Bidirectional Insulin Granule Turnover in the Submembrane Space During K + Depolarization‐Induced Secretion

Like primary mouse islets, MIN6 pseudoislets responded to the depolarization by 40 m m KCl and the resulting increase in the free cytosolic Ca 2+ concentration ([Ca 2+ ] i ) with a massive increase in insulin secretion, whereas 15 m m KCl had little effect in spite of a clear increase in [Ca 2+ ] i . Analysis of insulin‐enhanced green fluorescent protein (EGFP)‐labeled granules in MIN6 cells by total internal reflection fluorescence (TIRF) microscopy showed that 40 m m KCl increased the number of short‐term resident granules (<1 second presence in the submembrane space), while the total granule number and the number of long‐term resident granules decreased. The rates of granule arrival at and departure from the submembrane space changed in parallel and were two orders of magnitude higher than the release rates, suggesting a back‐and‐forth movement of the granules as the primary determinant of the submembrane granule number.

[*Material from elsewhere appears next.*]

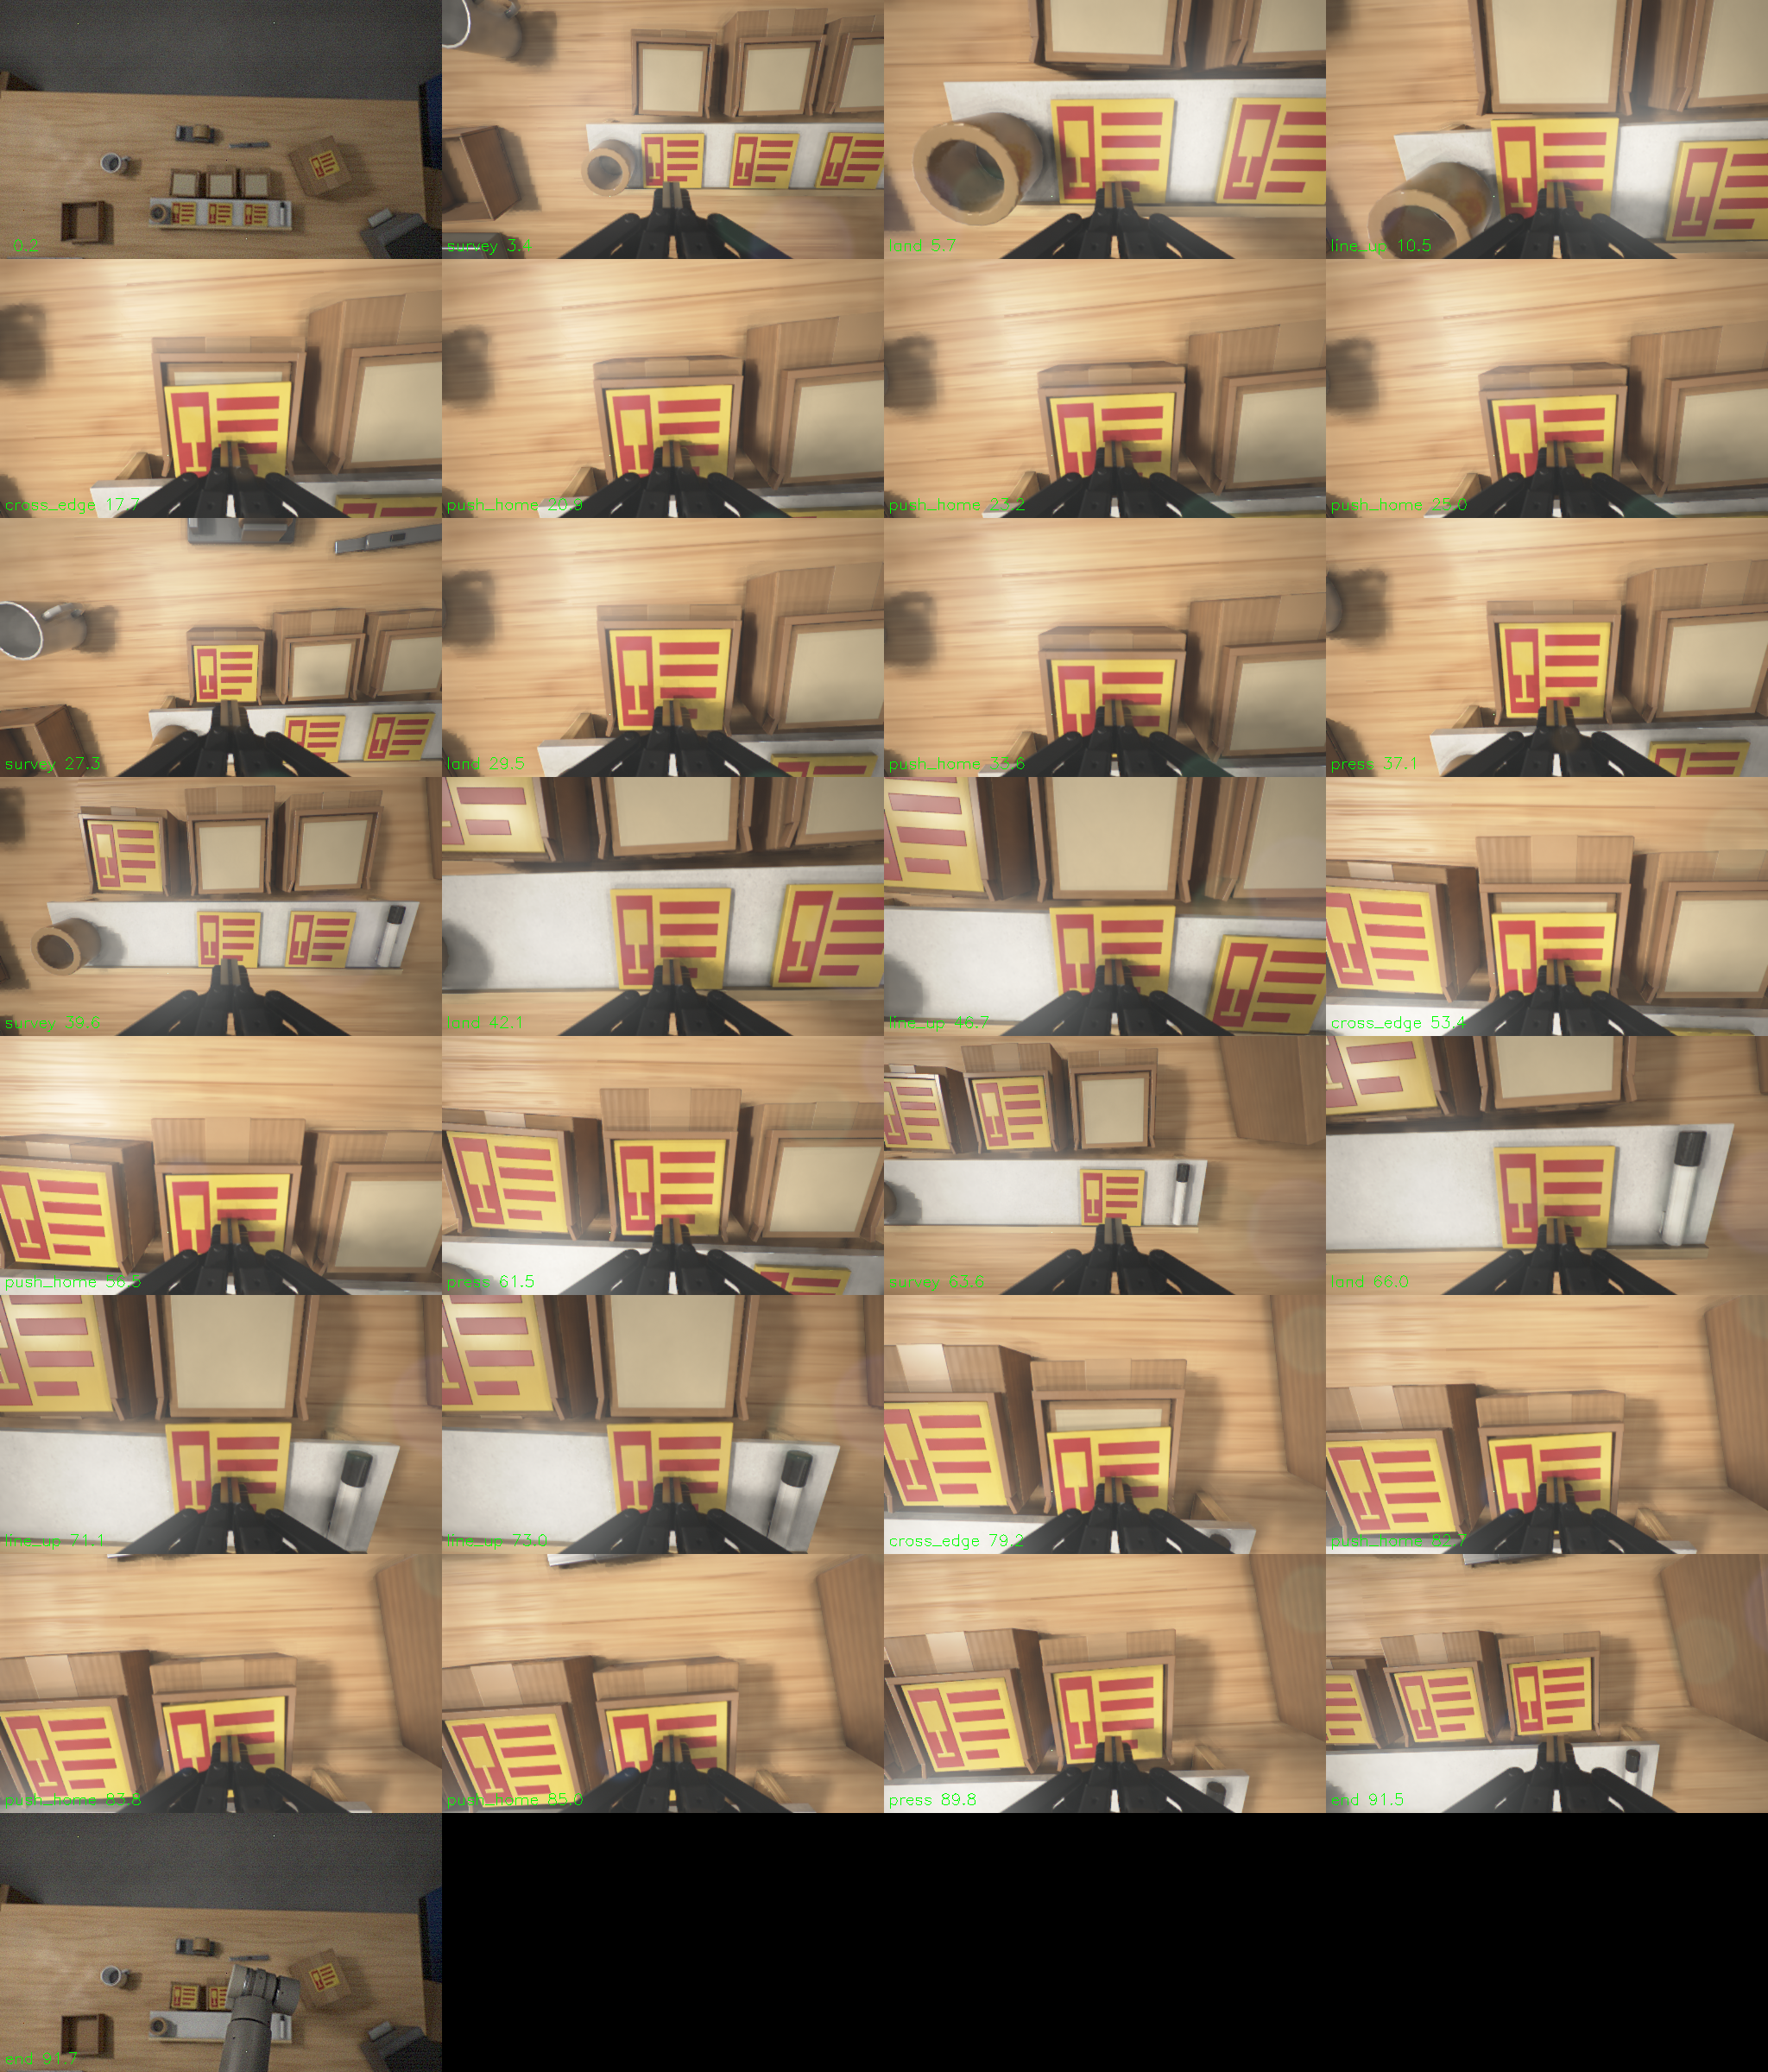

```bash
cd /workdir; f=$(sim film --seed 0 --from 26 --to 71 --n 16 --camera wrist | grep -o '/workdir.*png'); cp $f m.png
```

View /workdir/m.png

The effect of 15 m m KCl resembled that of 40 m m but did not achieve significance. Both 15 and 40 m m KCl evoked a [Ca 2+ ] i increase, which was antagonized by 10 µ m nifedipine. Nifedipine also antagonized the effect on secretion and on granule number and mobility. In conclusion, during KCl depolarization L‐type Ca 2+ channels seem to regulate two processes, insulin granule turnover in the submembrane space and granule exocytosis.